= Urrbrae Wetland =

Urban wetland in South Australia

Urrbrae Wetland

The Urrbrae Wetland is a constructed urban wetland in the Australian state of South Australia located in the suburb of Urrbrae in the Adelaide metropolitan area. It was constructed to manage flood water from the nearby Adelaide Hills and has been developed to provide ecological and educational benefits. The wetland covers approximately 6 hectares of land which is onsite of Urrbrae Agricultural High School. The area of water is approximately 4 hectares and when full, contains approximately 13.5 million litres of water.

== Description ==

Wetland and Adelaide Hills

The wetland consists of four ponds: the main pond, two sedimentation ponds and the farm dam. The main pond is clay lined and is designed to be kept filled to prevent drying out and cracking. The farm dam is synthetic lined and is used to top up the main dam when water levels are low. In an average year about 400 million litres of storm water passes through the wetland each year.
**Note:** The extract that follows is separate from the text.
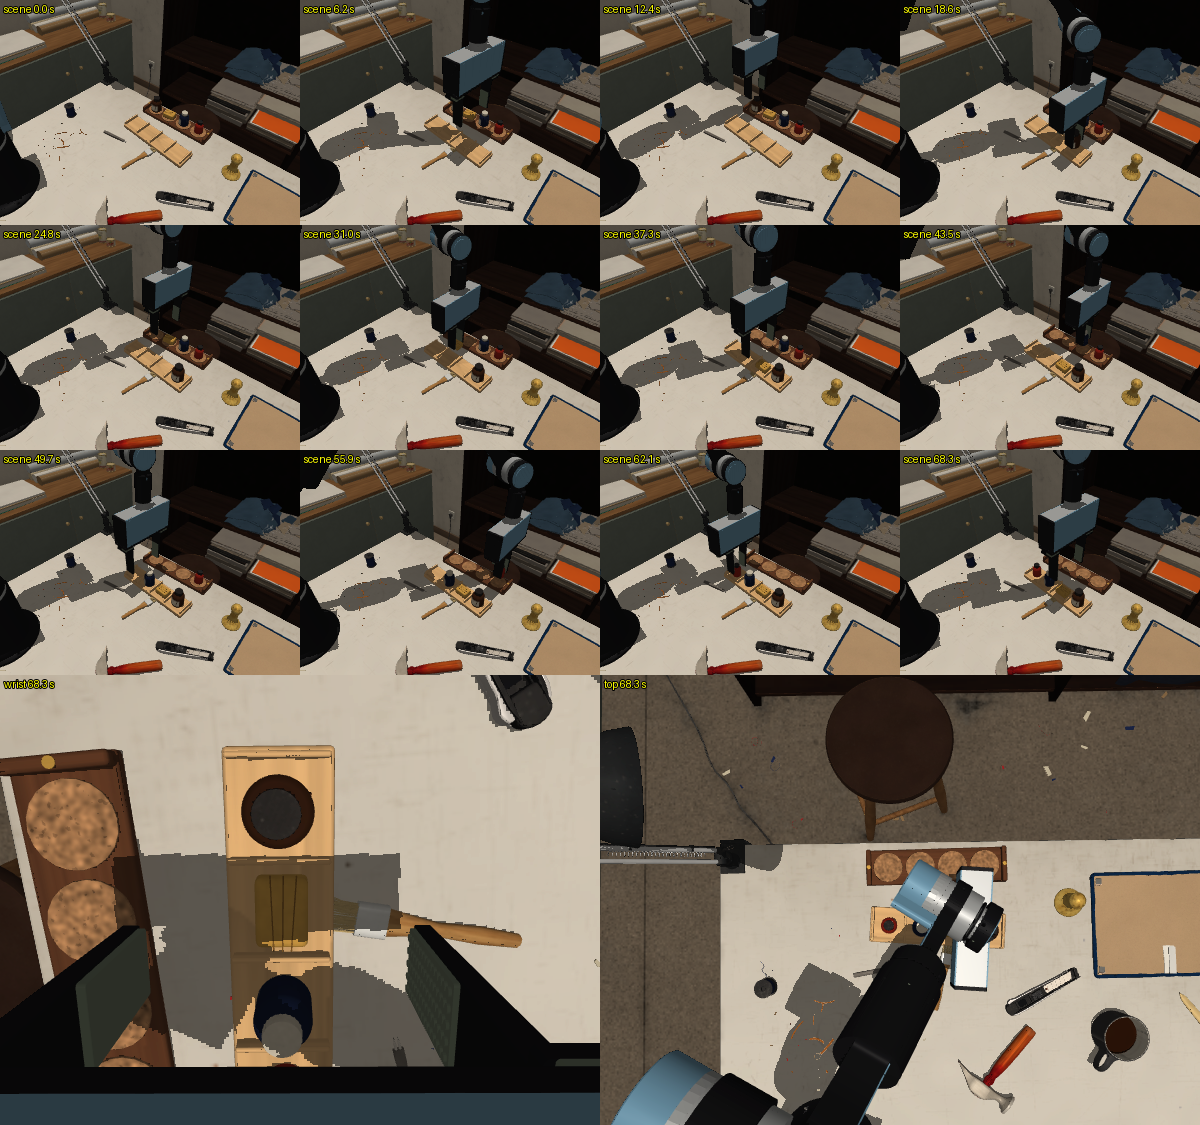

When the wetland is full it contains about 13.5 million litres of water from a catchment of approximately 380 hectares.
Although it is not a true wetland, it serves a useful function in the cleansing of the stormwater via natural cleaning process including:

- The water flow is slowed down
- Sand and other sediments fall to the bottom
- Heavy metals, salts, bacteria etc "stick" onto the falling sand particles
- Reeds, sedges and other plants along the shores filter out much of the salts and heavy metals.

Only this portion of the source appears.